胸のあたりが締めつけられ、胃が痛み吐き気がする程今の状況を拒んでいる私の体と心。木曜日の四時間目の授業、体育である。前述でわかると思うが、私は体育という授業が大がつくほど嫌いだ。大大大嫌いだ。体育は運動能力を養うための教科と言うが将来スポーツ選手になるわけでもない私にはまったく関係のないこと。私にとって体育なんて教科はいらないのだ。
一年の一学期では1000メートル走をやった。皆で一斉にスタートを切り早速遅れをとる私。二周目ですでに過呼吸になり、ゴールする頃には鼻血を垂らしながら無様に倒れ保健室に運ばれた。タイムは8分16秒。学年最低記録だった。
二学期にはサッカーをやったっけ。チームメイトにしっかりしろと渇を入れられてはボールを踏みつけて転んだような気がする。何故みんなドリブルをしながらあんなに速く走れるのだろう。そう思うと同時に何故神は私に運動能力というものを与えてくれなかったのだろうと密かに落ち込んでいた。
三学期には跳び箱をやった気がしないでもない。六段七段八段を平気で飛び越えていく友達に唖然とした。股ぶつけるの怖くないのかな?とか素朴な疑問を持ちながらも試しに飛んでみた六段は私を飛び越えさせてはくれなかった。平均より少し背が低いのもあり精々飛べたのは四段。近くにいた浜野に大笑いされた。とりあえず悲惨だった。
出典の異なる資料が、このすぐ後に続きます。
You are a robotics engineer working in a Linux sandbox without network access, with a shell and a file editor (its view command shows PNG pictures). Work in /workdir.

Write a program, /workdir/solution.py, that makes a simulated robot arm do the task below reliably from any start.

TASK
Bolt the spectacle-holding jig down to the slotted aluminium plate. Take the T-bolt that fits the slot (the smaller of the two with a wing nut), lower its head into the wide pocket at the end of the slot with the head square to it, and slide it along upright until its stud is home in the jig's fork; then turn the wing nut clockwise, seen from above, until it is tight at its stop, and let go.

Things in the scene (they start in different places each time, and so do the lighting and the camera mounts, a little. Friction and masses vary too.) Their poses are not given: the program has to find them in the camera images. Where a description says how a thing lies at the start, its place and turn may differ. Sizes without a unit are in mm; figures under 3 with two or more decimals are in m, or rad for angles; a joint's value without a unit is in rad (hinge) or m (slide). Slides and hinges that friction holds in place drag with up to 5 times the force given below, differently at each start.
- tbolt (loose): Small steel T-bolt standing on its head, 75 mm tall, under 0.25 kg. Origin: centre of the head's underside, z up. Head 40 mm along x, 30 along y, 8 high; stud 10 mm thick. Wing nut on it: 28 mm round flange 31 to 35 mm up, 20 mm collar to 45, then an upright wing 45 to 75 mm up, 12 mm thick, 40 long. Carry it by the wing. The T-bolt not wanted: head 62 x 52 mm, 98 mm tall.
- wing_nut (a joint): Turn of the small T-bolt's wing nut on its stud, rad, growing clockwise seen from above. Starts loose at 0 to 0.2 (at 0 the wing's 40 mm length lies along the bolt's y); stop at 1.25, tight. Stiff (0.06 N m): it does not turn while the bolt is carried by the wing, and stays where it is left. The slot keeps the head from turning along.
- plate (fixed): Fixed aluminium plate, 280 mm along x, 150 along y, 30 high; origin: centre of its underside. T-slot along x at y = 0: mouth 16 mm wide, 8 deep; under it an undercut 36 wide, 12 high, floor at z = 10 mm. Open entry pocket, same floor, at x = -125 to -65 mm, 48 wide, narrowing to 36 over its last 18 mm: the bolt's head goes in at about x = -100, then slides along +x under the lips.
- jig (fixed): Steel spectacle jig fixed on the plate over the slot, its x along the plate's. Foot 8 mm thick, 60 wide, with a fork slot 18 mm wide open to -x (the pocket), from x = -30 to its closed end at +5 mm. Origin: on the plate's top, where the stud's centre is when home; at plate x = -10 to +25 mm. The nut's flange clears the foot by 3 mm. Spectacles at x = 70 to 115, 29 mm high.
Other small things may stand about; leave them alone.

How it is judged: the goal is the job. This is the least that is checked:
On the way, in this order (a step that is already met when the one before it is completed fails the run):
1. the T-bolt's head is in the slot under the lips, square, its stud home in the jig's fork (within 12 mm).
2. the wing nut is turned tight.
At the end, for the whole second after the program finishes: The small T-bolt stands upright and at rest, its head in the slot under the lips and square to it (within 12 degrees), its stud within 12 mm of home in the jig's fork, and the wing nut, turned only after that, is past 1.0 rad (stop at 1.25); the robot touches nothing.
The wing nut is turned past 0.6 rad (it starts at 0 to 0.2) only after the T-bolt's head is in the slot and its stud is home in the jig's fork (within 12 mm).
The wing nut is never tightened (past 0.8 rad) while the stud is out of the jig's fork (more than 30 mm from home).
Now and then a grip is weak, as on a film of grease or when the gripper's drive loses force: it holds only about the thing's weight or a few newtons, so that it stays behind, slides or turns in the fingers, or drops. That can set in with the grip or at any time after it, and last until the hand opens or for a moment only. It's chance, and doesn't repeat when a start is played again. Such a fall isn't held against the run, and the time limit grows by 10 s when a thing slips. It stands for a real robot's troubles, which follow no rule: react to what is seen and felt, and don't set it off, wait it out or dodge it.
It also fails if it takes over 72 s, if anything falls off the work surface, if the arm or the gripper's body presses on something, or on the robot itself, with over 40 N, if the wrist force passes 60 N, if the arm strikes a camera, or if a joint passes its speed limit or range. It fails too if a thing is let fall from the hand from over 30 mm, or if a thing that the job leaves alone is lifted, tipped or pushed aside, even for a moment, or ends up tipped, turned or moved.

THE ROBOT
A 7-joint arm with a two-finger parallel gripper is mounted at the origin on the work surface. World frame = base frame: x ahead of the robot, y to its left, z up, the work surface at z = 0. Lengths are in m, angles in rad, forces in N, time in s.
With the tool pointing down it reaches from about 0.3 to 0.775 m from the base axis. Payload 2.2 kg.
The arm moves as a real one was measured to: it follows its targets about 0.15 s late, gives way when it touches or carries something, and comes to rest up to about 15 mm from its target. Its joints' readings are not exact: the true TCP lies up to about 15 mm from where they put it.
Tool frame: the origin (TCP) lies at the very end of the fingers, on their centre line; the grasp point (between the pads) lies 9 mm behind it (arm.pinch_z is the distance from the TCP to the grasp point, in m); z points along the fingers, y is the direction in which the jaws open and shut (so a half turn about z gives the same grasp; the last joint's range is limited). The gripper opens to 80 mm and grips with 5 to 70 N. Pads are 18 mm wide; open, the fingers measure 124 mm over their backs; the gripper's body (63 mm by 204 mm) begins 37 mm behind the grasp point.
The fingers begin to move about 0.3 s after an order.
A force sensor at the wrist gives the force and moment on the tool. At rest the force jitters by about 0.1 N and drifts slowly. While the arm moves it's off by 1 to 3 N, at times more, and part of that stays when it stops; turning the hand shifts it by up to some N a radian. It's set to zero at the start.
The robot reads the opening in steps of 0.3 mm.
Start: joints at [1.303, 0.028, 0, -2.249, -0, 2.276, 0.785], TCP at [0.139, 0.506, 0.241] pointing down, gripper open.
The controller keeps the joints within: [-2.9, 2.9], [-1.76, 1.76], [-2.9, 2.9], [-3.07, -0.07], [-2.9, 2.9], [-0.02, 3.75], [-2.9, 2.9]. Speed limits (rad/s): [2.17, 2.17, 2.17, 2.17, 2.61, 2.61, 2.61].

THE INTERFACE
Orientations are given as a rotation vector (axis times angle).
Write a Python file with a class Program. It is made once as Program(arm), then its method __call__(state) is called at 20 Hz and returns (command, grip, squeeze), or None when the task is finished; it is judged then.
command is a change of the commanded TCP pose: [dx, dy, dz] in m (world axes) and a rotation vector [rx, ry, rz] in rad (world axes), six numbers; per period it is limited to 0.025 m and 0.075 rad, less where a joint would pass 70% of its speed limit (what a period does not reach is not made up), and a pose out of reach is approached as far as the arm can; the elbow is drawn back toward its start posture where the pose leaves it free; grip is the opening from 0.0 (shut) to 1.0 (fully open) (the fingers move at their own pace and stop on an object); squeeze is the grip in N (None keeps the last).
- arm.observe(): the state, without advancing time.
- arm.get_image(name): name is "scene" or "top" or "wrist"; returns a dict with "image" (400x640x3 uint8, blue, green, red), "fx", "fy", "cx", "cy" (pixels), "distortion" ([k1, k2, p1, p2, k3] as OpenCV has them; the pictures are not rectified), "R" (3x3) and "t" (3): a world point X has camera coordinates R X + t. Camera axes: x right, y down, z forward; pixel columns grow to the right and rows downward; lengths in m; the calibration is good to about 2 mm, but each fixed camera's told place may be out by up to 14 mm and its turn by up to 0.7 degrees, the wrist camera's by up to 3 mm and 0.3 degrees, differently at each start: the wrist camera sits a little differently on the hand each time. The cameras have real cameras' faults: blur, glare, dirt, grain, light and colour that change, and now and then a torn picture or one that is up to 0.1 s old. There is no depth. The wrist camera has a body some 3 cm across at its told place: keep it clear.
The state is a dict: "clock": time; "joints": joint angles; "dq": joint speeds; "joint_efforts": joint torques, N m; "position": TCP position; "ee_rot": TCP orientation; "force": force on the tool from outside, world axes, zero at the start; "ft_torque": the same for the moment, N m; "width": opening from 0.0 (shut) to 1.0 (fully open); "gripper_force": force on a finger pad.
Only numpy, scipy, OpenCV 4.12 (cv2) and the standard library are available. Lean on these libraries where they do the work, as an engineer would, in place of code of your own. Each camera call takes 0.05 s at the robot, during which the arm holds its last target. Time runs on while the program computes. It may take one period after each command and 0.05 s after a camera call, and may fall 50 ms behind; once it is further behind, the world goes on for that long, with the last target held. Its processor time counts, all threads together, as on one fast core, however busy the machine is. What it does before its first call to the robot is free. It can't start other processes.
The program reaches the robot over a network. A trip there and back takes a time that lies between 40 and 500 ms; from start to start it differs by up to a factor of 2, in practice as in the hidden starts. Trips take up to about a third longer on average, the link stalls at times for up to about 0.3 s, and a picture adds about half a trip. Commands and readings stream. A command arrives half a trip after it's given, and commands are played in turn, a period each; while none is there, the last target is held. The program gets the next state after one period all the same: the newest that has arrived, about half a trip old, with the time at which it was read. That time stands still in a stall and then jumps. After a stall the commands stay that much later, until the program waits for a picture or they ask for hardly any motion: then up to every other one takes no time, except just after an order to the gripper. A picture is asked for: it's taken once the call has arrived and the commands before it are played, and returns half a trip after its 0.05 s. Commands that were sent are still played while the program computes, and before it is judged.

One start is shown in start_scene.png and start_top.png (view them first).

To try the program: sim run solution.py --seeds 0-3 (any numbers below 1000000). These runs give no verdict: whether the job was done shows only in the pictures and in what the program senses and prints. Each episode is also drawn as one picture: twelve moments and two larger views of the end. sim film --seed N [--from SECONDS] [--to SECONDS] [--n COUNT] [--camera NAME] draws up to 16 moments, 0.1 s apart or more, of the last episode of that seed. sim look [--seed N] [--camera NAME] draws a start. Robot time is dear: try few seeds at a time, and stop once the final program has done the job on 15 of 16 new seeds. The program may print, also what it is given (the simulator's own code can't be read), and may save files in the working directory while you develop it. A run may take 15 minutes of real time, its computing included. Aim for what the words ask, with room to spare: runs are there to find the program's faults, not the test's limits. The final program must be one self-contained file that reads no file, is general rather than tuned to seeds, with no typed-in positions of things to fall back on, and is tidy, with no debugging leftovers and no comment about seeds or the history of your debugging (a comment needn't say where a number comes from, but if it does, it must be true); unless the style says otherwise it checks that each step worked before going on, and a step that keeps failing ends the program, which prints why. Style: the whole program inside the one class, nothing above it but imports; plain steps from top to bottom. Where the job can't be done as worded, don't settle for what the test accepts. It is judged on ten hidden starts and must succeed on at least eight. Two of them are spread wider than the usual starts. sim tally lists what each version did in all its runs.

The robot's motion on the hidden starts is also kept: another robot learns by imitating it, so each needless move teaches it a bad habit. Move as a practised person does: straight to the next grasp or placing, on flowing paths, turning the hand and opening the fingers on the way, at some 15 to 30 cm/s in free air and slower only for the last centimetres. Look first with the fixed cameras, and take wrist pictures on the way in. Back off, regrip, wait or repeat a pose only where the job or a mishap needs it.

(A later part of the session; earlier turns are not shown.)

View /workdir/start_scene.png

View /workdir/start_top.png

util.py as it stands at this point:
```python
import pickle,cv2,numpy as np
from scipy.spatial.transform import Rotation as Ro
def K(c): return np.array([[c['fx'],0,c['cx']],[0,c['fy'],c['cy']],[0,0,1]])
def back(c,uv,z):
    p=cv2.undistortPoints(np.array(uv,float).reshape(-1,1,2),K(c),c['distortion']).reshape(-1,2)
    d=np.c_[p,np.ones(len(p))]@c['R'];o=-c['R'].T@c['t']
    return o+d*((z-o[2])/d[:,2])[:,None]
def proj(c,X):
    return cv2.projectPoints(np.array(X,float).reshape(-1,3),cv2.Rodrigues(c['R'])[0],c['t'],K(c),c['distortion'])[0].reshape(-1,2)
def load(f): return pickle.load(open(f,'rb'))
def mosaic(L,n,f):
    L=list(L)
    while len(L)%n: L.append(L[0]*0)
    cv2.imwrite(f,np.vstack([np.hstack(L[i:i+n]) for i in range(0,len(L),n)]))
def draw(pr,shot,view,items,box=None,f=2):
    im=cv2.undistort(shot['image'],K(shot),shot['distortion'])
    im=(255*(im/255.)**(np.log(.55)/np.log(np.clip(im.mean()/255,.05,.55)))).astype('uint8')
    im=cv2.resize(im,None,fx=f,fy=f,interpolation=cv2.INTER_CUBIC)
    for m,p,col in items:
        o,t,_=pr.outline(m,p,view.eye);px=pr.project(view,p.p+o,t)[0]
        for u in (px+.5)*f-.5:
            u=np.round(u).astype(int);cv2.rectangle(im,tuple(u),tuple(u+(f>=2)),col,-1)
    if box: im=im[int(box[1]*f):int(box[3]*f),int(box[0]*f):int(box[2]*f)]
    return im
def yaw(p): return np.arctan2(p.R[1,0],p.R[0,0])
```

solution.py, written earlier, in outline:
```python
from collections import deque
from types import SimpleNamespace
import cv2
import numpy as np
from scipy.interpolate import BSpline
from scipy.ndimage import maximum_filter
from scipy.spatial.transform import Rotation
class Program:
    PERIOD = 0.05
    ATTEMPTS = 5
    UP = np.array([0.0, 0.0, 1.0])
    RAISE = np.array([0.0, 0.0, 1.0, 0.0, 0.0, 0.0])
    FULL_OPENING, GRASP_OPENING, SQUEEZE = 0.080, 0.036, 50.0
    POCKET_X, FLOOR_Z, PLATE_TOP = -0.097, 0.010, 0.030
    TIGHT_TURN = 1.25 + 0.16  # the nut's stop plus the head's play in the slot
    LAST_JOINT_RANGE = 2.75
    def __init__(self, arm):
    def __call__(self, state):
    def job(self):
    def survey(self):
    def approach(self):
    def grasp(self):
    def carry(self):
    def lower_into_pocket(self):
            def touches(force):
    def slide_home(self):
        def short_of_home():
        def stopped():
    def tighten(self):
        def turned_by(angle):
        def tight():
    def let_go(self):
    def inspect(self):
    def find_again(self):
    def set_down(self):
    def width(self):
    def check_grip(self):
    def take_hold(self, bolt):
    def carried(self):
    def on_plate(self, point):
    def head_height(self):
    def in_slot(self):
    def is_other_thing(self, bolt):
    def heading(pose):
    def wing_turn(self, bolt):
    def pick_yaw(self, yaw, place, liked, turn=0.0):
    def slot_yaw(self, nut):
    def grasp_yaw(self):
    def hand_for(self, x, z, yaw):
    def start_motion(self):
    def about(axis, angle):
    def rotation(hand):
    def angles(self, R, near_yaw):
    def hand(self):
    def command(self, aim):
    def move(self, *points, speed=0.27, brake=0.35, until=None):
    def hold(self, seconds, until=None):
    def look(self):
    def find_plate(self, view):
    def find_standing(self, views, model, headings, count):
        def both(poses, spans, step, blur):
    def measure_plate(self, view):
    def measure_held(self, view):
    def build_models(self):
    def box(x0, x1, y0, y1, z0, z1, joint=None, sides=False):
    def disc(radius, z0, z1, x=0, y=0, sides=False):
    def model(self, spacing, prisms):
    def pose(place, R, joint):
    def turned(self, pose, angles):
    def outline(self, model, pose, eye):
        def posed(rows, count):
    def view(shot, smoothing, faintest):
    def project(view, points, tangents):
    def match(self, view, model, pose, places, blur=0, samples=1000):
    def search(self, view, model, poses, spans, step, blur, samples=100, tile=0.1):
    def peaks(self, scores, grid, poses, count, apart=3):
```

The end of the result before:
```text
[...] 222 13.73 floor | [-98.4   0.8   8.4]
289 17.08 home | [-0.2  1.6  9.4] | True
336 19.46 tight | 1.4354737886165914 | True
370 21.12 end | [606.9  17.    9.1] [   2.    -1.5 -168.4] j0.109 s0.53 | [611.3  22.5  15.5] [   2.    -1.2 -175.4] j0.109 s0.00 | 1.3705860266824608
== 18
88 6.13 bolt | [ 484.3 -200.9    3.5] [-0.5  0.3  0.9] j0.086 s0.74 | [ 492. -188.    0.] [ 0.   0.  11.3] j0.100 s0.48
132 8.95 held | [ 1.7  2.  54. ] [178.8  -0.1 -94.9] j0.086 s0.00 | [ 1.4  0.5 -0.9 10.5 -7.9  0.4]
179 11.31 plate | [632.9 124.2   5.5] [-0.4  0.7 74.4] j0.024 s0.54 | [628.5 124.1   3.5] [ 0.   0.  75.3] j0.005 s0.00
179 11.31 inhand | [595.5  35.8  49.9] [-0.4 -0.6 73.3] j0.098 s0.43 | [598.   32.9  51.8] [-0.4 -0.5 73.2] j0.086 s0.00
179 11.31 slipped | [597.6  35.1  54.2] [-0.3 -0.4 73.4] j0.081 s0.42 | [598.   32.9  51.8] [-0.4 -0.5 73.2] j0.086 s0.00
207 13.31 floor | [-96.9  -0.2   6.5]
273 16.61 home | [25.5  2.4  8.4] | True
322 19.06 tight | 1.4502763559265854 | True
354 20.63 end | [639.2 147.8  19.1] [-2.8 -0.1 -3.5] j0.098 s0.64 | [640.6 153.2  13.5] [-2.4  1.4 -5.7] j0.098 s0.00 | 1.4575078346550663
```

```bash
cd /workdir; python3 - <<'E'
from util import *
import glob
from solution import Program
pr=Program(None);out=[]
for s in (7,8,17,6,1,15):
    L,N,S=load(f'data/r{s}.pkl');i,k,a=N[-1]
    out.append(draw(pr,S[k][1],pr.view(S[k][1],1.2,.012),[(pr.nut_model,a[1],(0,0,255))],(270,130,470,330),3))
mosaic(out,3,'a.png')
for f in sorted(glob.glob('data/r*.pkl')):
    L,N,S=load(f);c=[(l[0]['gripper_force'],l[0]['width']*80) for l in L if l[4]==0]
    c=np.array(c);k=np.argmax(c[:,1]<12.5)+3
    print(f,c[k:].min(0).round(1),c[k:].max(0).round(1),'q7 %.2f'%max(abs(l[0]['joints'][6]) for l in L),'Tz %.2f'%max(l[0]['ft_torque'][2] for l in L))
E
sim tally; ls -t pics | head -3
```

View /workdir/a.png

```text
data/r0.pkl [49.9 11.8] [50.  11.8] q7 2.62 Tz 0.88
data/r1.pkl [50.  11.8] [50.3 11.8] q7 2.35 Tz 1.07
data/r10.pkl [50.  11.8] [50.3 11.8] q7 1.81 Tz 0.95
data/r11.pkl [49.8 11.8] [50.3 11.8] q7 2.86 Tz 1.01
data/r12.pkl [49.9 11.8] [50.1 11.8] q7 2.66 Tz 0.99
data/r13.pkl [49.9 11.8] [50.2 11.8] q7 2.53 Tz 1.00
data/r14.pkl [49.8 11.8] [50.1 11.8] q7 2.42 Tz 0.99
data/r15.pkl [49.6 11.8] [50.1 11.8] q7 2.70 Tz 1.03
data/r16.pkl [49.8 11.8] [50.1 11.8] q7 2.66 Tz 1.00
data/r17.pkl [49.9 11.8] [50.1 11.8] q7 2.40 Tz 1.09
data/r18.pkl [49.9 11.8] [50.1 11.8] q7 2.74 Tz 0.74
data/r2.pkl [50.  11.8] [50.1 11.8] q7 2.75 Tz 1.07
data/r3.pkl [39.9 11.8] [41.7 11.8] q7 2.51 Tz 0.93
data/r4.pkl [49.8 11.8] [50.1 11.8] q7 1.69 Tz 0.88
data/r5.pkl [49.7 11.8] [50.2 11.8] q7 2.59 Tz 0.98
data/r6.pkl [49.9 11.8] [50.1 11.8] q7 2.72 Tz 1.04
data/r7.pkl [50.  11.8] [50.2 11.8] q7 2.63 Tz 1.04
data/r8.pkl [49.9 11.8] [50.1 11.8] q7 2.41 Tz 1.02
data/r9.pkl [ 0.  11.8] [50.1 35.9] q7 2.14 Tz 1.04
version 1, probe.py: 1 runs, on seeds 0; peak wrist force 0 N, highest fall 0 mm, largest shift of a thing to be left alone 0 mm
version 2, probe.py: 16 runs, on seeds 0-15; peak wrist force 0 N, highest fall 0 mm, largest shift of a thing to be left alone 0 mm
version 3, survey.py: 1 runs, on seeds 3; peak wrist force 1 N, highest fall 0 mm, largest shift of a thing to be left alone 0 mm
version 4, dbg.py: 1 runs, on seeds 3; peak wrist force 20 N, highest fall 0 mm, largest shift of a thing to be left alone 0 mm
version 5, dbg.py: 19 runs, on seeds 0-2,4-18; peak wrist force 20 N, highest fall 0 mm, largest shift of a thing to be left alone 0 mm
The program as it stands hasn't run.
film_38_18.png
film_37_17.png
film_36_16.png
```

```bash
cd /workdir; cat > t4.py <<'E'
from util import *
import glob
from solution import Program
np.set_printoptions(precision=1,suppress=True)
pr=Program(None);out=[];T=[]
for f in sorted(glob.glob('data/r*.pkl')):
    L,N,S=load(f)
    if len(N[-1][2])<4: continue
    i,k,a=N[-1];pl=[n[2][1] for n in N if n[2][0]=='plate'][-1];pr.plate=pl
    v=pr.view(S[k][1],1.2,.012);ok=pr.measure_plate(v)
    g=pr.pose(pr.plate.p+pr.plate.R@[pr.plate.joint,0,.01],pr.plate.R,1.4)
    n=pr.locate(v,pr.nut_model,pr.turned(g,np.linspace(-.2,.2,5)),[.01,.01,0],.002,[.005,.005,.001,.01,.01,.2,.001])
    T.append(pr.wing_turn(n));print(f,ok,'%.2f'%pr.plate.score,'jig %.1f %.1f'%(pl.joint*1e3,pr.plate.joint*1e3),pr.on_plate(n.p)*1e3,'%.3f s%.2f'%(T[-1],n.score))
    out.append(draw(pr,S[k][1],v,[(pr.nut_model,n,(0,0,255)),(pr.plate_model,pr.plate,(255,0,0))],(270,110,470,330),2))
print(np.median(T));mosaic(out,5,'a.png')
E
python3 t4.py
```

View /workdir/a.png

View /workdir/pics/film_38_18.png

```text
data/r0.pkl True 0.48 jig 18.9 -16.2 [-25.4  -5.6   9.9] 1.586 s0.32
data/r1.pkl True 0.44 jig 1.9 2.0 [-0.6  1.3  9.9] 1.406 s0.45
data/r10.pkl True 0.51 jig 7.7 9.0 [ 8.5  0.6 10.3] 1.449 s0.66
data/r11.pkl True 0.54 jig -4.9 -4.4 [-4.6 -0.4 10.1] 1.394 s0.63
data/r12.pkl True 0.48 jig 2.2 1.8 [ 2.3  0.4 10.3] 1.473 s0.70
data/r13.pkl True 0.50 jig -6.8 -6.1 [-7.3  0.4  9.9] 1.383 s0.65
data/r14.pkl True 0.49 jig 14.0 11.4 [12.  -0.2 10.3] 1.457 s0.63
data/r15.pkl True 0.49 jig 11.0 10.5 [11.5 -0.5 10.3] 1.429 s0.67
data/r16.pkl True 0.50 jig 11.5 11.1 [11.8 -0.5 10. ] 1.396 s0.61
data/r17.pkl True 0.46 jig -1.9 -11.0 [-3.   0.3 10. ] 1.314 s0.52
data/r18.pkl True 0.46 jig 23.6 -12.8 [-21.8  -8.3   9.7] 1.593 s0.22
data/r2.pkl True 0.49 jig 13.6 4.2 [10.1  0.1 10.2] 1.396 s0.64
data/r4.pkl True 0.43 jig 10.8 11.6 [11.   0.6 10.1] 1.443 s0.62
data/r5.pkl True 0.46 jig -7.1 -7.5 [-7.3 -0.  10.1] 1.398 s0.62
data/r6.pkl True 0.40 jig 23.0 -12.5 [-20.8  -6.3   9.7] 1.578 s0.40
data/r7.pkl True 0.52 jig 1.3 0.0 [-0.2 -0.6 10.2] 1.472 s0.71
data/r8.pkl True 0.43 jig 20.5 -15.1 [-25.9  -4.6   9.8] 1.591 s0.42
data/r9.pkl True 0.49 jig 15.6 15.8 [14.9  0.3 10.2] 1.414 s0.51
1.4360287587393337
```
そんなこんなで晴れて二年生になった私だが、二年生の体育もロクな結果にならないような気がしてならなかった。殆どの友達が、私が運動音痴なのをしっているため今更恥ずかしがるようなことはないけれど、それでもやっぱり運動という物が嫌いな私は体育を楽しみになんてできなかった。

制服から体操着に着替えて授業の始まりのチャイムが鳴り響くとともに体育館に生徒達の挨拶の声があがった。先生の指示に従って四列横隊で準備体操、筋トレと体を慣らした運動をした後、最後に軽くランニング(私にとってはかなり重い)を行う。全てを終わらせるとピリリと集合の笛が鳴り響き生徒達は駆け足で先生の周りに集まった。
皆が静まったのを確認すると先生は今日やることを伝えるべく口を開いた。今日は男女混合だ。嫌な予感しかしない。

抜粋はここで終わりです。